Inspired by the intersection between fantasy and reality, Jonas explores myths, fairy tales, and the natural world in the works on view. The exhibition features a major installation of the series, ‘I know why they left’ (2017), created while Jonas was an Artist in Residence at the Isabella Stewart Gardner Museum in 2017. The artist photographed and documented an assortment of real and mythological creatures found throughout the museum, conservation labs, and archives. Redrawing and tracing from these photographs, Jonas paid particular attention to both birds and fish–animals in movement, studying their various states of swimming, gliding, and flying.

In Draw on the wind (2018), Jonas extends this physical movement into her materials, employing bamboo and collaged paper to create kites that float in the gallery space. Following a formative trip to Hanoi in 2018, the kites were handmade in Vietnam, which Jonas then hand painted and collaged with vividly coloured paper cutouts. This is the third body of work in Jonas’s practice to incorporate kites and marks the European debut of Draw on the Wind, having only ever been exhibited at the Carnegie International in 2018.

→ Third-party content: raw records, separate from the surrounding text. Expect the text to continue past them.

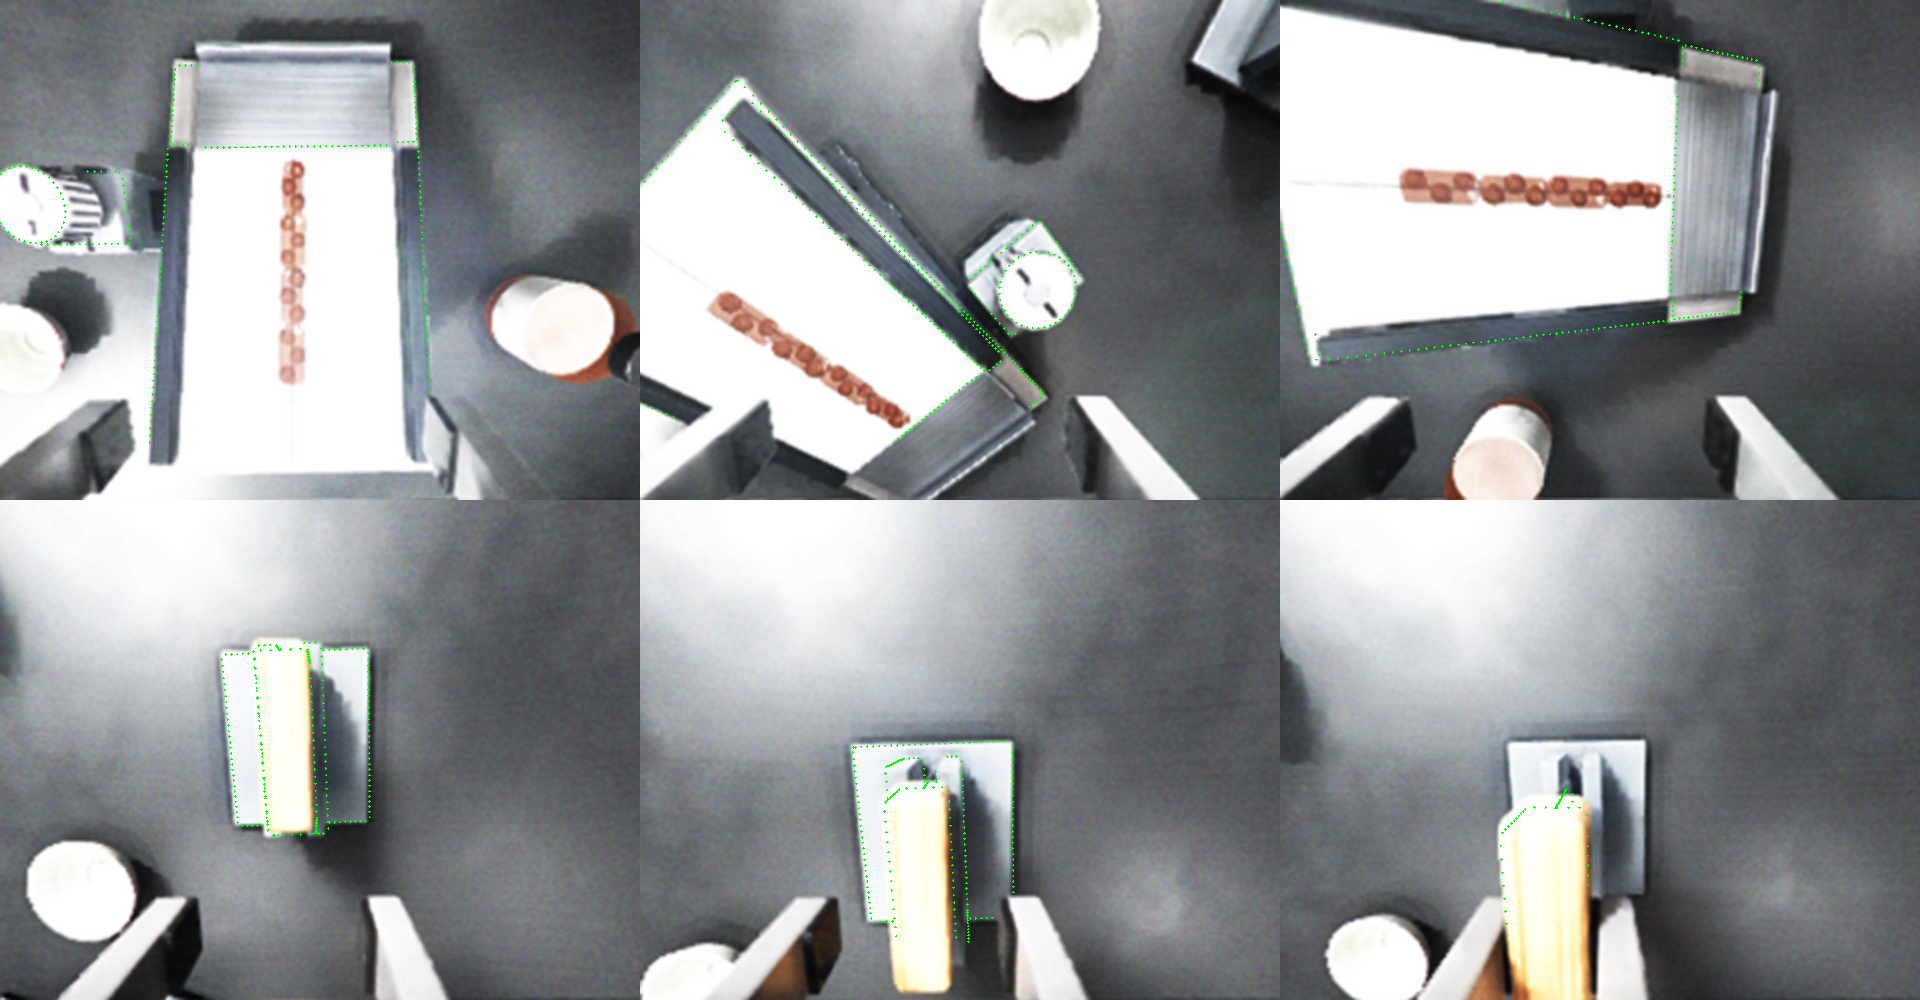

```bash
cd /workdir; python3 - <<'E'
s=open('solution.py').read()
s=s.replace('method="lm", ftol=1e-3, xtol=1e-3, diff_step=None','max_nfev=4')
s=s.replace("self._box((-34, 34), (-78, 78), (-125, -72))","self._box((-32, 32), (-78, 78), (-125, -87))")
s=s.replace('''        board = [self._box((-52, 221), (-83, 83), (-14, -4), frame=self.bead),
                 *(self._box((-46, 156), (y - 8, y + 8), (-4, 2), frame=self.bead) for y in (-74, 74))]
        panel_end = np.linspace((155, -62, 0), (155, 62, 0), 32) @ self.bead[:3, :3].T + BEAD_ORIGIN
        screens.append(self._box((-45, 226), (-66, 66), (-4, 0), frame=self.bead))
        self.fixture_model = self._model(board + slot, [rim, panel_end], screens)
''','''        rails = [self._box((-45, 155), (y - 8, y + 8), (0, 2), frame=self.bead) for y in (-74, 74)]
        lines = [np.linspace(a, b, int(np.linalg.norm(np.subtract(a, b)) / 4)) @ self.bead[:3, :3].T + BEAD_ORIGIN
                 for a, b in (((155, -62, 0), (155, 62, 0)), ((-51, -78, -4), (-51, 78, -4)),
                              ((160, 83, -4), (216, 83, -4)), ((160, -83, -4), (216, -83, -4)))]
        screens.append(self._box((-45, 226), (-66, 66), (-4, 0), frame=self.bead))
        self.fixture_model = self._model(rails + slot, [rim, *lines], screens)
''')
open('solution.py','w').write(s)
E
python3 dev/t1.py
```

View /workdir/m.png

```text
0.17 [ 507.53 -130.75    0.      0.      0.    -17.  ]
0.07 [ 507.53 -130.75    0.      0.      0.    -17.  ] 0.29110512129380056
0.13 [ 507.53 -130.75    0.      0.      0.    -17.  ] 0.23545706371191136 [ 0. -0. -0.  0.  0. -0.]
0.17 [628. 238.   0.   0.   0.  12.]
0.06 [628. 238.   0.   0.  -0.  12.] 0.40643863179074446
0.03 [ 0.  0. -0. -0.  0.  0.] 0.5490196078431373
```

The forms that Jonas creates in her drawings stem from the connections she holds to spaces, living beings, and even her own body. This exhibition features a series of body drawings made by the artist during live performances between 1999 and 2017, wherein the combination of drawing and performance is at the forefront. The drawings of pagodas were made in response to her piece Reading Dante. Displaying intimate and sometimes uncomfortable aspects of one’s own sensibilities, Jonas shows an examination of the self.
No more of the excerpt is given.